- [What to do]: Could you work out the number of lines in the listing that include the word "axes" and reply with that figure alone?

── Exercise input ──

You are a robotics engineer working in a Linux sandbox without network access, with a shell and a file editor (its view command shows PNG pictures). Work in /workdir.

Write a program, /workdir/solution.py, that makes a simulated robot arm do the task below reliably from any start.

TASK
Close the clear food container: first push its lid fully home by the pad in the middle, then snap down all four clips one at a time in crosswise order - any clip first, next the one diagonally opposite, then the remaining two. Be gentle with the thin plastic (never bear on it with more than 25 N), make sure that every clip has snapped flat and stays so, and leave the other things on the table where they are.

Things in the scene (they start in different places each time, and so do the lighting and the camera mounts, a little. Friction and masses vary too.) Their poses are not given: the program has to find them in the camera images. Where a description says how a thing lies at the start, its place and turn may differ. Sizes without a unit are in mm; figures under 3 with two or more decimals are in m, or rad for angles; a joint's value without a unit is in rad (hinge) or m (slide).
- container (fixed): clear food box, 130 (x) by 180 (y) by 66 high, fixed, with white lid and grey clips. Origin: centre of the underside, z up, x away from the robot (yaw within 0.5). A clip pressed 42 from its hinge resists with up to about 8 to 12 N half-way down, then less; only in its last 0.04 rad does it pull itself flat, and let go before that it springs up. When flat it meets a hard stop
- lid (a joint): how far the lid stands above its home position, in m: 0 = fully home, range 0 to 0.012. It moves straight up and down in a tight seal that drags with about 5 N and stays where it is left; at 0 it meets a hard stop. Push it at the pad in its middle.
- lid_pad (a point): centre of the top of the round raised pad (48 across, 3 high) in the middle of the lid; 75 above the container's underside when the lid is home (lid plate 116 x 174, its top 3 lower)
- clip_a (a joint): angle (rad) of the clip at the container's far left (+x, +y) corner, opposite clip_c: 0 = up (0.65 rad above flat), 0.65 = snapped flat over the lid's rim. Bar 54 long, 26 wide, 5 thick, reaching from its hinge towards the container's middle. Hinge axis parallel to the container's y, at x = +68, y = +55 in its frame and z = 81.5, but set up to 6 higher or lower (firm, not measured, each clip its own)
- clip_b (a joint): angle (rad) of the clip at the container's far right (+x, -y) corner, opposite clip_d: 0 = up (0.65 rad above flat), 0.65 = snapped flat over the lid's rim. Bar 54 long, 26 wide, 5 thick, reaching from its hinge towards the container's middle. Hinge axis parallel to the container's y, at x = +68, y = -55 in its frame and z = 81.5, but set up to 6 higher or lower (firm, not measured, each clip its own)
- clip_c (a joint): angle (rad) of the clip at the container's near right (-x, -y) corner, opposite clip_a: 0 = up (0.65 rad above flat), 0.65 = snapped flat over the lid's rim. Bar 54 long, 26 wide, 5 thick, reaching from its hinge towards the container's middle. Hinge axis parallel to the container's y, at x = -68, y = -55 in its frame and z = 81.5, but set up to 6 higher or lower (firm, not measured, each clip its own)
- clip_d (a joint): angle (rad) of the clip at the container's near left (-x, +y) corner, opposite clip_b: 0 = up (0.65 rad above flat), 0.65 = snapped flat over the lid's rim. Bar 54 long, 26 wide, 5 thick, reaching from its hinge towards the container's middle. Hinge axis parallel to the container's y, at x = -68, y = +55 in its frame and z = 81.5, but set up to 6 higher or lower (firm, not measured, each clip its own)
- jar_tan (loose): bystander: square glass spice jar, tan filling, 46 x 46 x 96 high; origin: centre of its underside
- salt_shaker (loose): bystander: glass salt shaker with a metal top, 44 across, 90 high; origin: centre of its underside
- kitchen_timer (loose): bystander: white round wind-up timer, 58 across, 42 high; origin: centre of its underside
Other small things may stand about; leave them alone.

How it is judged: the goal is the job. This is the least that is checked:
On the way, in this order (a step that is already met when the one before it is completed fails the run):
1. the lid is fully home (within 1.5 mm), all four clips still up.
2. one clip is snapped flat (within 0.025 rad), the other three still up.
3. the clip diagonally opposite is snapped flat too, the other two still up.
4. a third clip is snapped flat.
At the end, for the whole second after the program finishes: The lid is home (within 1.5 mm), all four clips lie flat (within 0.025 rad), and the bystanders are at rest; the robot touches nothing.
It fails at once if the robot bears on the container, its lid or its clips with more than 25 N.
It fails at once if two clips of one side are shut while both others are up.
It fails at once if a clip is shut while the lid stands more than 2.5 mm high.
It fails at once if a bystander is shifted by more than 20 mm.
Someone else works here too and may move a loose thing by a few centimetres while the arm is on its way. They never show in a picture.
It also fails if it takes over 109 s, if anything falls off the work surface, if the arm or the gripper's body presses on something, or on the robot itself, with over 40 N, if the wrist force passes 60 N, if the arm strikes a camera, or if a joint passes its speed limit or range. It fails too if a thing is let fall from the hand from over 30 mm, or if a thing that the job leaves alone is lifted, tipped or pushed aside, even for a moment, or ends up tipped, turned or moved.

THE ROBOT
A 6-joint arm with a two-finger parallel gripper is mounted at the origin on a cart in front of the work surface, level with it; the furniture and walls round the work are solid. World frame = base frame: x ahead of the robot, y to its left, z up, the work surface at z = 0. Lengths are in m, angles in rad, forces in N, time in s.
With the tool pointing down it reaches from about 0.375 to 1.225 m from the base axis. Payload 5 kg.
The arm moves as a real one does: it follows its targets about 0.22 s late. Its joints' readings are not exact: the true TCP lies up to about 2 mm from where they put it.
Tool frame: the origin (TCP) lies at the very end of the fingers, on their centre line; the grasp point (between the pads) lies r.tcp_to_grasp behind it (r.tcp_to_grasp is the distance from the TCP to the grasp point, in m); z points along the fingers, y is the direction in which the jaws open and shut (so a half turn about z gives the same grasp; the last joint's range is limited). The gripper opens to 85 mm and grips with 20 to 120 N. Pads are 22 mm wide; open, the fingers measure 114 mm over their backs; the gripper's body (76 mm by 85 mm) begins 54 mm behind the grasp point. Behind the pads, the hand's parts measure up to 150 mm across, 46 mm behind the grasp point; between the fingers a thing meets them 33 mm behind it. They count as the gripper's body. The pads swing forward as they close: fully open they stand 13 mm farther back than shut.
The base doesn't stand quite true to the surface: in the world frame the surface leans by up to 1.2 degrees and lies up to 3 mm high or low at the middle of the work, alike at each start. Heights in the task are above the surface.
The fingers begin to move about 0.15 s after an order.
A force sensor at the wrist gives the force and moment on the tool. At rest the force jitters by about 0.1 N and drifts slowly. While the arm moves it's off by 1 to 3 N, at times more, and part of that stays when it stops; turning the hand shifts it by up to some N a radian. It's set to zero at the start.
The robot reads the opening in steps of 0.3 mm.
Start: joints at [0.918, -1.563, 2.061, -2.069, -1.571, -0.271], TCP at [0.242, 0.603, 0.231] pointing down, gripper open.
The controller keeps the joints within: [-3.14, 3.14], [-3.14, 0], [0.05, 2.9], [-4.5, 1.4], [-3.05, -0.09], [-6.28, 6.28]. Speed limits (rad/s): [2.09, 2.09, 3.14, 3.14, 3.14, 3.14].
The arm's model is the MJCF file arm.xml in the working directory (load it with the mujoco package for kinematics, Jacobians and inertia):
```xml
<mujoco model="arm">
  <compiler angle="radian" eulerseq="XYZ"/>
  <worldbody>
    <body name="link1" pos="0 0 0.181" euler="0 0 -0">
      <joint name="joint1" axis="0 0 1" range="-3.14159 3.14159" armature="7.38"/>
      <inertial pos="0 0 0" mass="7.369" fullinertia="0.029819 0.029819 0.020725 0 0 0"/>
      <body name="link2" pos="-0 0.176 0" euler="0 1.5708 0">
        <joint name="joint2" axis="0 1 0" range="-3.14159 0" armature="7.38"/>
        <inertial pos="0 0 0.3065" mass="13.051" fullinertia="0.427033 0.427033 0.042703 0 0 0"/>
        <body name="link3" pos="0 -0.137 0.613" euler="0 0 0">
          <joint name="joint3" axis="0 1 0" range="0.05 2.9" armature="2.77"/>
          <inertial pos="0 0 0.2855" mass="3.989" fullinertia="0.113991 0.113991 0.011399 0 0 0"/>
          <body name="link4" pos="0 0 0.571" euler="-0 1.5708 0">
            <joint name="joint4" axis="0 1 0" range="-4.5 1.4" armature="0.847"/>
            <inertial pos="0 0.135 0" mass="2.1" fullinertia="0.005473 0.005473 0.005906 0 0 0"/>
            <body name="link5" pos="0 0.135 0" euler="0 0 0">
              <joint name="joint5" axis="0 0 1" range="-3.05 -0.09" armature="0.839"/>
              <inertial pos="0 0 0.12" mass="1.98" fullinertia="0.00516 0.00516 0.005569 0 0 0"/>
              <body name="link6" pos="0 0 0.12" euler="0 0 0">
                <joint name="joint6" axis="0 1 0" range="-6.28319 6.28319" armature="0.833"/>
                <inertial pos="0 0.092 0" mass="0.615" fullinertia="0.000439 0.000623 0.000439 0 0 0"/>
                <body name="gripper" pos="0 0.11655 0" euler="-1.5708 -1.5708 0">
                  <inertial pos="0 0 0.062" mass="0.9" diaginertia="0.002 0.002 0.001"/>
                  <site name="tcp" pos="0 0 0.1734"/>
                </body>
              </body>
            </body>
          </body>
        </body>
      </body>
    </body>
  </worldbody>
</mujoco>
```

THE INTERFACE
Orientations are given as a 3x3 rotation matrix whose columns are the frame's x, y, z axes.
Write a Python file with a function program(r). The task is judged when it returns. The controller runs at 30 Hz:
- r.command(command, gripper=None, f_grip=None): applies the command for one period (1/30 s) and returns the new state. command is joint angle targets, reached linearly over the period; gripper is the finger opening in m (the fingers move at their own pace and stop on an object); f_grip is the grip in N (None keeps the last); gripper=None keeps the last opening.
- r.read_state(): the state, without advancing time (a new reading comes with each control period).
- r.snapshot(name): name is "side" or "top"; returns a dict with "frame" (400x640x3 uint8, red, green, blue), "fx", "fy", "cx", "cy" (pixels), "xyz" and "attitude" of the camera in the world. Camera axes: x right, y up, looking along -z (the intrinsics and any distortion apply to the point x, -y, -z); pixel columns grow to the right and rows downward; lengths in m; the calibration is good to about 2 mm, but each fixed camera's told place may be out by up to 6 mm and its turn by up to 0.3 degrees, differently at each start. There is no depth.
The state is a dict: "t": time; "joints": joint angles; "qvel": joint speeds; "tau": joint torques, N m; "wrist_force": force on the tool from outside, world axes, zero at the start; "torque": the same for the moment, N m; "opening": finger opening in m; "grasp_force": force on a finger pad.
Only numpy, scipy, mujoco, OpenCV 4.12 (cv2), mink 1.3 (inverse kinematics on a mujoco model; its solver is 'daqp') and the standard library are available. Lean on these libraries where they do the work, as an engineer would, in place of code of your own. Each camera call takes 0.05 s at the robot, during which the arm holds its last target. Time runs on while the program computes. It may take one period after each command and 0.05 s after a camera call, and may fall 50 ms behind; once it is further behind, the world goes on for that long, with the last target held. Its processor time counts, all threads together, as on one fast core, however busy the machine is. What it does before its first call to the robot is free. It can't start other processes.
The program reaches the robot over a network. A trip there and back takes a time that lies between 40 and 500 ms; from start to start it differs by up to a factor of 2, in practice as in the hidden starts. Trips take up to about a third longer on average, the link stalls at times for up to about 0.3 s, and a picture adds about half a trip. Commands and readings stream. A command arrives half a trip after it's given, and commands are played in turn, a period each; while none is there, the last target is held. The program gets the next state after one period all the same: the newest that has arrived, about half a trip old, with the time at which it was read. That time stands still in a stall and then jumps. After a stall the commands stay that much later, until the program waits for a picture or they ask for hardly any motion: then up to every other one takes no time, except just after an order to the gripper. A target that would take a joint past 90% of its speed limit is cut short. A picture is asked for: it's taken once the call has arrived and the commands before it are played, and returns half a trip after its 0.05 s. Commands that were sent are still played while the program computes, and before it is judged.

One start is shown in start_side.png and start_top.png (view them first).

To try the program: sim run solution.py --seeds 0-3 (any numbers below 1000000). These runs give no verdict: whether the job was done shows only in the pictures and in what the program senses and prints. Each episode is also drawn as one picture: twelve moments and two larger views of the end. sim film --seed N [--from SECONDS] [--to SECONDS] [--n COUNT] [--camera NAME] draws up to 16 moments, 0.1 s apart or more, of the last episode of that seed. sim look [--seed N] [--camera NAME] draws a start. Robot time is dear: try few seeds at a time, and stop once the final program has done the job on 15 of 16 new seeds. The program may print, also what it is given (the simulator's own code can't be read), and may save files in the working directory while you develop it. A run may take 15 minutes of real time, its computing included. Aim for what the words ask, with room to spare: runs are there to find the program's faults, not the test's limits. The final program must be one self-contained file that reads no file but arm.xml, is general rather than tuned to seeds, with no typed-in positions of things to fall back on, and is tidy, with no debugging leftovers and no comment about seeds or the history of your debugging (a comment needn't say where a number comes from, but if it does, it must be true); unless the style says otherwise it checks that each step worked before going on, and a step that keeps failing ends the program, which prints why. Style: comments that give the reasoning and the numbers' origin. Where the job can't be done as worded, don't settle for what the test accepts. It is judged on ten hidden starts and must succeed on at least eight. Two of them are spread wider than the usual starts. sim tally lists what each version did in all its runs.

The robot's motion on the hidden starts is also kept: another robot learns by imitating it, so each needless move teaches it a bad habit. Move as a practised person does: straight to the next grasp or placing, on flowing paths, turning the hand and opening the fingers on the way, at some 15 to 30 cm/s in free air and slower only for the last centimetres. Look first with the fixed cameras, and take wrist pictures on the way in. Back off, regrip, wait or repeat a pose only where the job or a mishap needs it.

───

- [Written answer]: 3